Second round results
| Province | Peter Mackay |  | Erin O'Toole |  | Leslyn Lewis |  |
| Points | % | Points | % | Points | % |
| Alberta | 866 | 25.46% | 1,229 | 36.14% | 1,306 | 38.40% |
| British Columbia | 1,329 | 31.65% | 1,413 | 33.65% | 1,457 | 34.70% |
| Manitoba | 434 | 31.00% | 429 | 30.64% | 537 | 38.36% |
| New Brunswick | 546 | 54.58% | 177 | 17.73% | 277 | 27.68% |
| Newfoundland and Labrador | 288 | 41.21% | 258 | 36.85% | 154 | 21.95% |
| Nova Scotia | 723 | 65.70% | 161 | 14.59% | 217 | 19.71% |
| Ontario | 4246 | 35.09% | 3907 | 32.23% | 3947 | 32.62% |
| Prince Edward Island | 208 | 51.93% | 65 | 16.37% | 127 | 31.70% |
| Quebec | 2765 | 35.44% | 3771 | 48.34% | 1265 | 16.22% |
| Saskatchewan | 237 | 16.93% | 421 | 30.07% | 742 | 53.00% |
| Territories | 114 | 37.94% | 73 | 24.45% | 113 | 37.61% |

Third round results
| Province | Peter Mackay |  | Erin O'Toole |  |
| Points | % | Points | % |
| Alberta | 1,158 | 34.06% | 2,242 | 65.94% |
| British Columbia | 1,693 | 40.31% | 2,507 | 59.69% |
| Manitoba | 579 | 41.36% | 821 | 58.64% |
| New Brunswick | 647 | 64.70% | 353 | 35.30% |
| Newfoundland and Labrador | 332 | 47.43% | 368 | 52.57% |
| Nova Scotia | 820 | 74.55% | 280 | 25.45% |
| Ontario | 5,428 | 44.86% | 6,672 | 55.14% |
| Prince Edward Island | 250 | 62.50% | 150 | 37.50% |
| Quebec | 3,080 | 39.49% | 4,720 | 60.51% |
| Saskatchewan | 393 | 28.07% | 1,007 | 71.93% |
| Territories | 148 | 49.33% | 152 | 50.67% |

==Debates==

Debates among candidates for the 2020 Conservative Party of Canada leadership election
| No. | Date | Place | Host | Language | Participants |  |  |  |  |  |  |  |  |  |  |  |  |  |  |  |
| P Participant N Non-invitee A Absent invitee O Out of race (exploring or withdrawn) |  |  |  |  | Lewis | MacKay | O'Toole | Sloan |
| 1 | June 17, 2020 | Toronto, Ontario | Conservative Party of Canada | French | P | P | P | P |
| 2 | June 18, 2020 | Toronto, Ontario | Conservative Party of Canada | English | P | P | P | P |
| 3 | June 24, 2020 | Webex | Etobicoke—Lakeshore Conservative Association | English | P | A | P | P |
| 4 | July 8, 2020 | Zoom | Vancouver Centre Conservative Association | English | P | A | P | P |
| 5 | July 29, 2020 | Toronto, Ontario | Independent Press Gallery of Canada (IPG) | English | A | A | P | P |

The fifth debate was turned into a fireside chat with the remaining two candidates after Leslyn Lewis released a statement sending her regrets due to a medical issue.
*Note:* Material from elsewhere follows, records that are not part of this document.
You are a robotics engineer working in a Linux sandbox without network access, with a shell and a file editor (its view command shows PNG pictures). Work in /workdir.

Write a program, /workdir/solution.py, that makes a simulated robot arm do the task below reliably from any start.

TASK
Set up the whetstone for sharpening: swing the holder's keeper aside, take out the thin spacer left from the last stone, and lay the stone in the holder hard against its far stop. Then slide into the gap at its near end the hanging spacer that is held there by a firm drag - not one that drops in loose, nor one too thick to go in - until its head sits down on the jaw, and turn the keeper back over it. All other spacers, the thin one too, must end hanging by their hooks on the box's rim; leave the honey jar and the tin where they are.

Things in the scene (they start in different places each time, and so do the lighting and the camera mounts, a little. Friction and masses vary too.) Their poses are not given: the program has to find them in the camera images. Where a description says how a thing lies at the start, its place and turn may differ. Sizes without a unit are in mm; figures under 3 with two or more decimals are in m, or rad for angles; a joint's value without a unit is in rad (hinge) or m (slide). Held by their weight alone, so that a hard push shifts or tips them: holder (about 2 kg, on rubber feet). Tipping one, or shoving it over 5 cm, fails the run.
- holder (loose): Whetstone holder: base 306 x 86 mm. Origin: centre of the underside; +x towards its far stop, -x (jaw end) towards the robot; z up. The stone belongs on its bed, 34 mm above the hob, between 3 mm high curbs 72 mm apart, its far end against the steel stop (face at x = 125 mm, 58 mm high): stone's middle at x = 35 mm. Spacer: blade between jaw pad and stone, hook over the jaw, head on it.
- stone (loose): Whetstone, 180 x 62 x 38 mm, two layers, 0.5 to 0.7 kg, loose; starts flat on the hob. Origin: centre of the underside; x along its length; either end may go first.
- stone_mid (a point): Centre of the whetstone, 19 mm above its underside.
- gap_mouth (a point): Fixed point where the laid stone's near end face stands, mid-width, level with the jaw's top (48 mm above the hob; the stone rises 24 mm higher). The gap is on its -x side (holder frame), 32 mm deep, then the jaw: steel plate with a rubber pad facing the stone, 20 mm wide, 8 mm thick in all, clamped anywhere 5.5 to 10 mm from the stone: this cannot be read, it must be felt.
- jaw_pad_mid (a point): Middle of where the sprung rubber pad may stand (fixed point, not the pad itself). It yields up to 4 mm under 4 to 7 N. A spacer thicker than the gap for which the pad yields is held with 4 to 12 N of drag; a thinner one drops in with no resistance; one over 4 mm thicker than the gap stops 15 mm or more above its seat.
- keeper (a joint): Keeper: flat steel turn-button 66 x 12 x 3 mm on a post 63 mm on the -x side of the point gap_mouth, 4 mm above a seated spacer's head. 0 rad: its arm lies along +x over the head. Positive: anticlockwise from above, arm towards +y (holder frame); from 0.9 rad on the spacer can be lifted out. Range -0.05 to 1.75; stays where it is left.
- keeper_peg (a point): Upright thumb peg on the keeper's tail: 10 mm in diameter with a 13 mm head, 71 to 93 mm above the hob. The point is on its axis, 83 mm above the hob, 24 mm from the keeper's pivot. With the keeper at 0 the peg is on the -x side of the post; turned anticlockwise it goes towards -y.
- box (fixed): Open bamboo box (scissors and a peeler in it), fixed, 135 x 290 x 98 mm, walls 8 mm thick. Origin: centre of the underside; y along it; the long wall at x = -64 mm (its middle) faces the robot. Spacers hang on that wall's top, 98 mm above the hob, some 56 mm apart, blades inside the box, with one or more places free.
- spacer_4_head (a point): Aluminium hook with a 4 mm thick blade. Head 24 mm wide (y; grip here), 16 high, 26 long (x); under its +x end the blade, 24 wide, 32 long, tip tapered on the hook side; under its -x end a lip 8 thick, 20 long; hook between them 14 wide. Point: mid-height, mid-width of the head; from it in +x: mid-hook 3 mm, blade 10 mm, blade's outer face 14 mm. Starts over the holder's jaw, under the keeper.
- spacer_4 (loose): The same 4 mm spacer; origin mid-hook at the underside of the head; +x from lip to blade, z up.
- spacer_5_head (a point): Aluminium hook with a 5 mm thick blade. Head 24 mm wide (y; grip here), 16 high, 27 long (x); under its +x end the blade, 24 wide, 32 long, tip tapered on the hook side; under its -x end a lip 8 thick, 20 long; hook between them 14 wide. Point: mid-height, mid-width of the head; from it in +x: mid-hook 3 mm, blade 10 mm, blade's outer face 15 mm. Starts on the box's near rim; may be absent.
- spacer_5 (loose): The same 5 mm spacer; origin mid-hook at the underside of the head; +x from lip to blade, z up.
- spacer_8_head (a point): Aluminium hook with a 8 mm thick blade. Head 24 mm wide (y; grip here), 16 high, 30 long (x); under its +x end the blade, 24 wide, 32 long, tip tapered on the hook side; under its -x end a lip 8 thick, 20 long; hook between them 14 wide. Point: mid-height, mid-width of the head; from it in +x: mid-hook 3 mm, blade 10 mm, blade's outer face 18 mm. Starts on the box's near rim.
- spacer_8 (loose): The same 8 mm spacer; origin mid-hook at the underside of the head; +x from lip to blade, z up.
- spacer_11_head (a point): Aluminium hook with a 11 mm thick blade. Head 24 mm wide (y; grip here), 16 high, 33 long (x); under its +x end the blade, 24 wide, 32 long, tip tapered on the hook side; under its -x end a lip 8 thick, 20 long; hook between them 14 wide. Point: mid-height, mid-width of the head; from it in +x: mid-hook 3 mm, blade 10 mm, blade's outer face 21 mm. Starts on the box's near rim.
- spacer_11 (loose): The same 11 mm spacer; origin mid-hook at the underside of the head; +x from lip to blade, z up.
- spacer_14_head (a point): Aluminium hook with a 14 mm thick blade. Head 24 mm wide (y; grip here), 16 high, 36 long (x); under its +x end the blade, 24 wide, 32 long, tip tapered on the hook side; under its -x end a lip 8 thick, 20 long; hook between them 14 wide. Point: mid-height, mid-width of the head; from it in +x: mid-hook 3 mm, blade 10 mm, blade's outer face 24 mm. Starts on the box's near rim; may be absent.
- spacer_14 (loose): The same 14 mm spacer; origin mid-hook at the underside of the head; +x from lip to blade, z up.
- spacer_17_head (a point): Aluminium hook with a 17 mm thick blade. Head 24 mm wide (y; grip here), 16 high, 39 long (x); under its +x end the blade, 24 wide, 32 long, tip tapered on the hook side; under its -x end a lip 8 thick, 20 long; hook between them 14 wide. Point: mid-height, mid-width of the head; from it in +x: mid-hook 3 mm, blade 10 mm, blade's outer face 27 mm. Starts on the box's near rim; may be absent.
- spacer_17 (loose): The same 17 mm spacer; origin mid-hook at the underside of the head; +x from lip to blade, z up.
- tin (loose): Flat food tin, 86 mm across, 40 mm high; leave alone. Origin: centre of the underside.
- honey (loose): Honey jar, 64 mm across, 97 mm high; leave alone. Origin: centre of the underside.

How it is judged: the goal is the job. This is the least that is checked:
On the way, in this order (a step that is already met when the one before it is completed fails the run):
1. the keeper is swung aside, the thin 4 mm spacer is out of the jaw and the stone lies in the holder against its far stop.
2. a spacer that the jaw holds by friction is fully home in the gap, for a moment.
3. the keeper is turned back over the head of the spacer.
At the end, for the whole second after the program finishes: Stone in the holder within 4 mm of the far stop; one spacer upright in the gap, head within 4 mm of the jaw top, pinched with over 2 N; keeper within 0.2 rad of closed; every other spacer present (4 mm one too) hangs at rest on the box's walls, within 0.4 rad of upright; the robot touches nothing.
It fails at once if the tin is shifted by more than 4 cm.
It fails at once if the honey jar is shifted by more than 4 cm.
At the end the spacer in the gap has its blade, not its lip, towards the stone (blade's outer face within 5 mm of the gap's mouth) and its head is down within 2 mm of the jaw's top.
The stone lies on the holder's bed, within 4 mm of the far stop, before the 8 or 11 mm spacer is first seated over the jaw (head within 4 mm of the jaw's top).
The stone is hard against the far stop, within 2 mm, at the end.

Soon after Peter MacKay chose to not attend the debate.

==Rules and procedures==
On January 11, 2020, the party's Leadership Election Organizing Committee released the Rules and Procedures for the 2020 Leadership document. It confirmed the vote would be held under instant-runoff voting. Voting was only open to members of the Conservative Party of Canada who had joined the party on or before April 17 (This date was later pushed back to May 15). Conservative Party membership is open to any Canadian Citizen or Permanent Resident age 14 or older.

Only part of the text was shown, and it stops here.